Костя повернулся под шубой и глянул на Льва Ильича ясными, будто и не спал, глазами.
– Пробудились? Ну как?
– Перед вами стыдно. Да уж за вчерашнее ладно, вот, и ночью спать не давал.
– Покаяние - первое дело, только у вас оно, гляжу, прямо профессией становится: стыдно, совестно... Что ж мне, выгонять, что ль, на мороз, когда не в себе? Эх, Лев Ильич, отдались бы мне в руки, я б вас наставил на путь истинный... Впрочем, я зарок дал, хватит с меня, больше ни на кого не стану сил тратить - пустое все. Последний раз - вон, мы встретились в поезде - ездил к своему, прости меня Господи, ученичку. Хватит.

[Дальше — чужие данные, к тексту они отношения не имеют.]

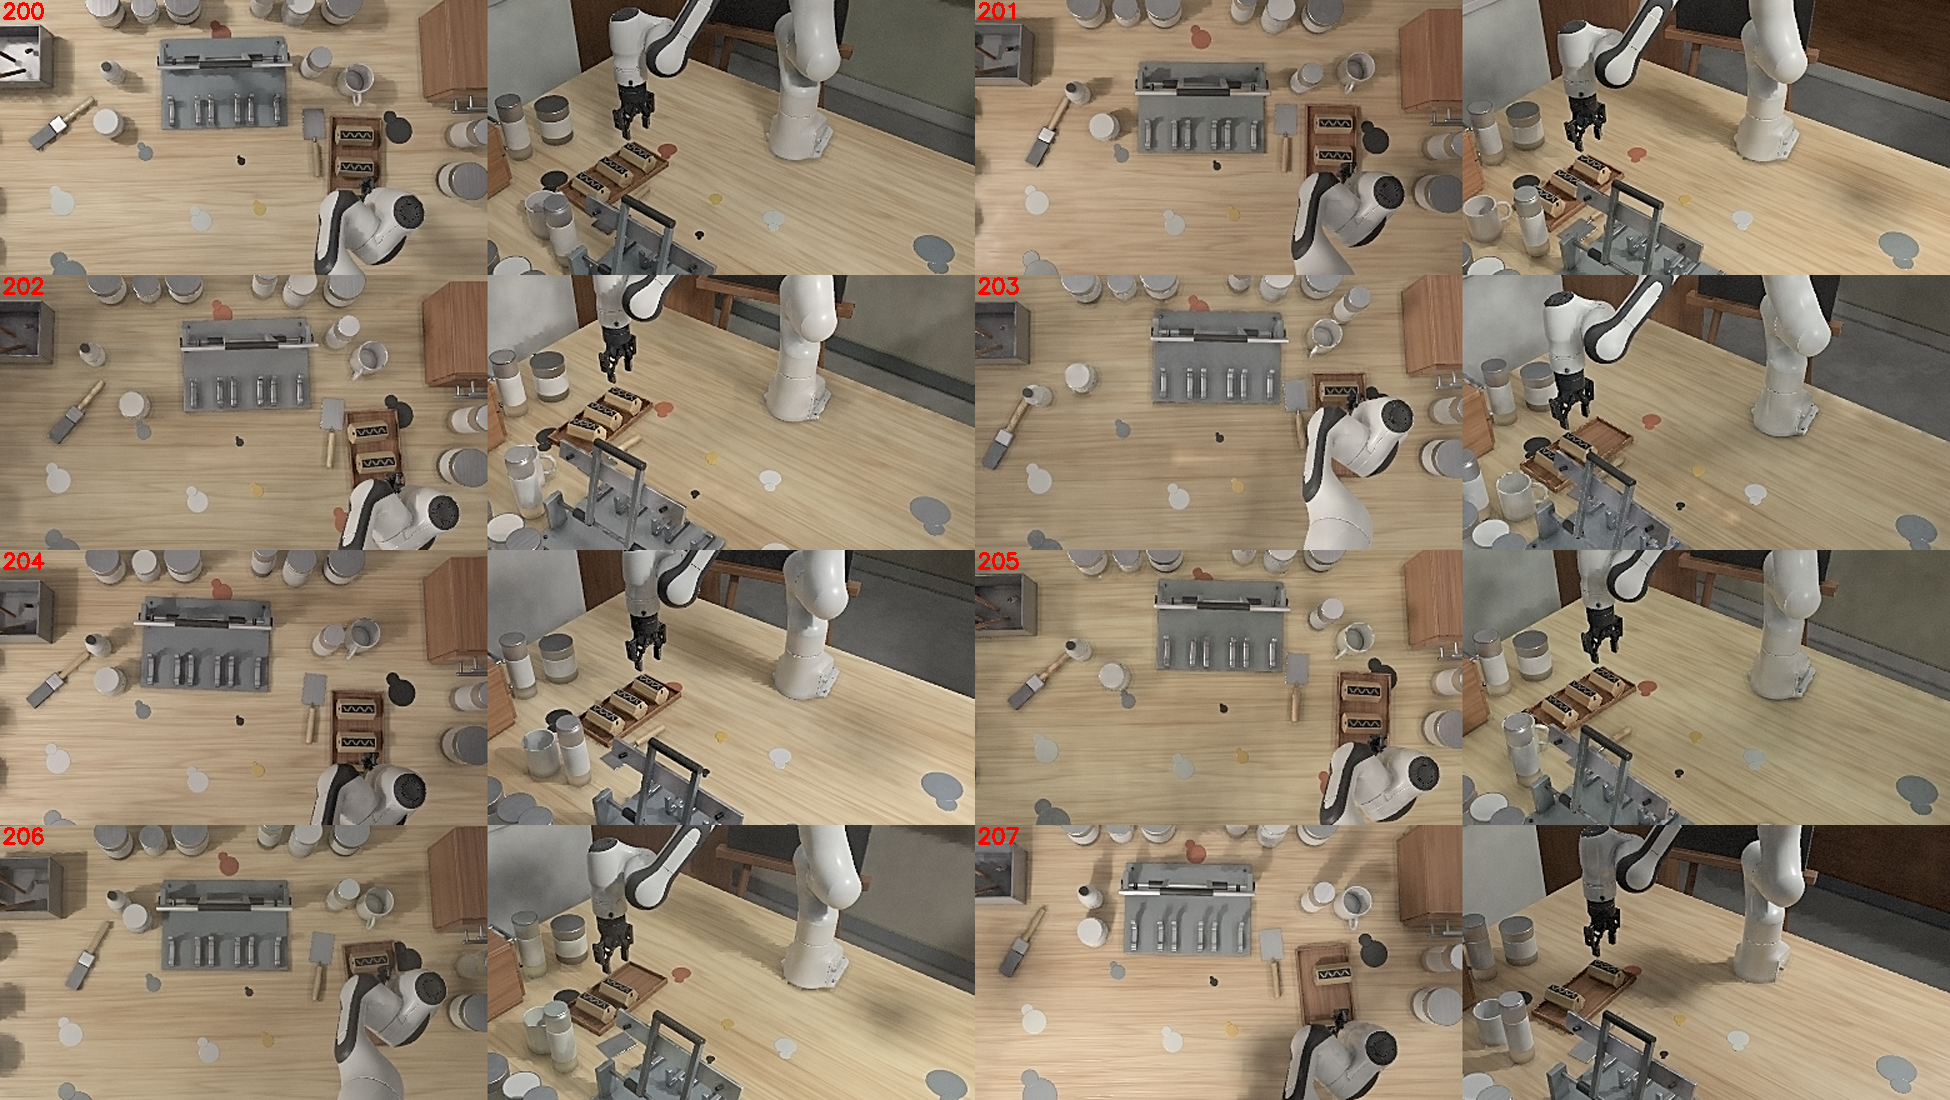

– А вы точно знаете этот "путь", может, и у вас не туда дорога?.. Или да, позабыл, у вас все несомненно. Тогда жалко, конечно, что разочаровались в человечестве.
Костя уже встал, натянул штаны, вытащил свою постель, вернулся.
– Давайте, пока гегемон спит - он теперь до полудня проваляется, если брюхо не заболит - жена и мальчонка ни свет ни заря ползком умотались, чтоб кормильца не потревожить. А мы сейчас кофеечку сварганим... Хотите побриться?..
Они сидели за столом посреди комнаты, Костя сдвинул к краю книги, рукописи, притащил табуретку, кофе в кастрюльке, аромат пошел по всей комнате. Хлеб да сахар поставил. Лев Ильич побрился, вроде полегче ему стало - день начался и слава Богу, что бы там ни было. За окном валил снег - вот тебе и весна, ну да только уютнее от того становилось...
"А почему он не может так жить? А как так?" Встал, помылся, кофию сварил и... То-то, что "и". Дел-то - встать да умыться, уют организовать, то-то и есть, что главное дальше, когда твоя свобода начинает действовать, первые эти движения, они и у кошки есть...
– А вы чем, Костя, занимаетесь?..
– благодушно спросил Лев Ильич, но вспомнил, что он так его однажды спрашивал, а тот рассердился.
– Я просто вашей комнате позавидовал, - заспешил он, - и такой отрешенности: стол, книги и никого.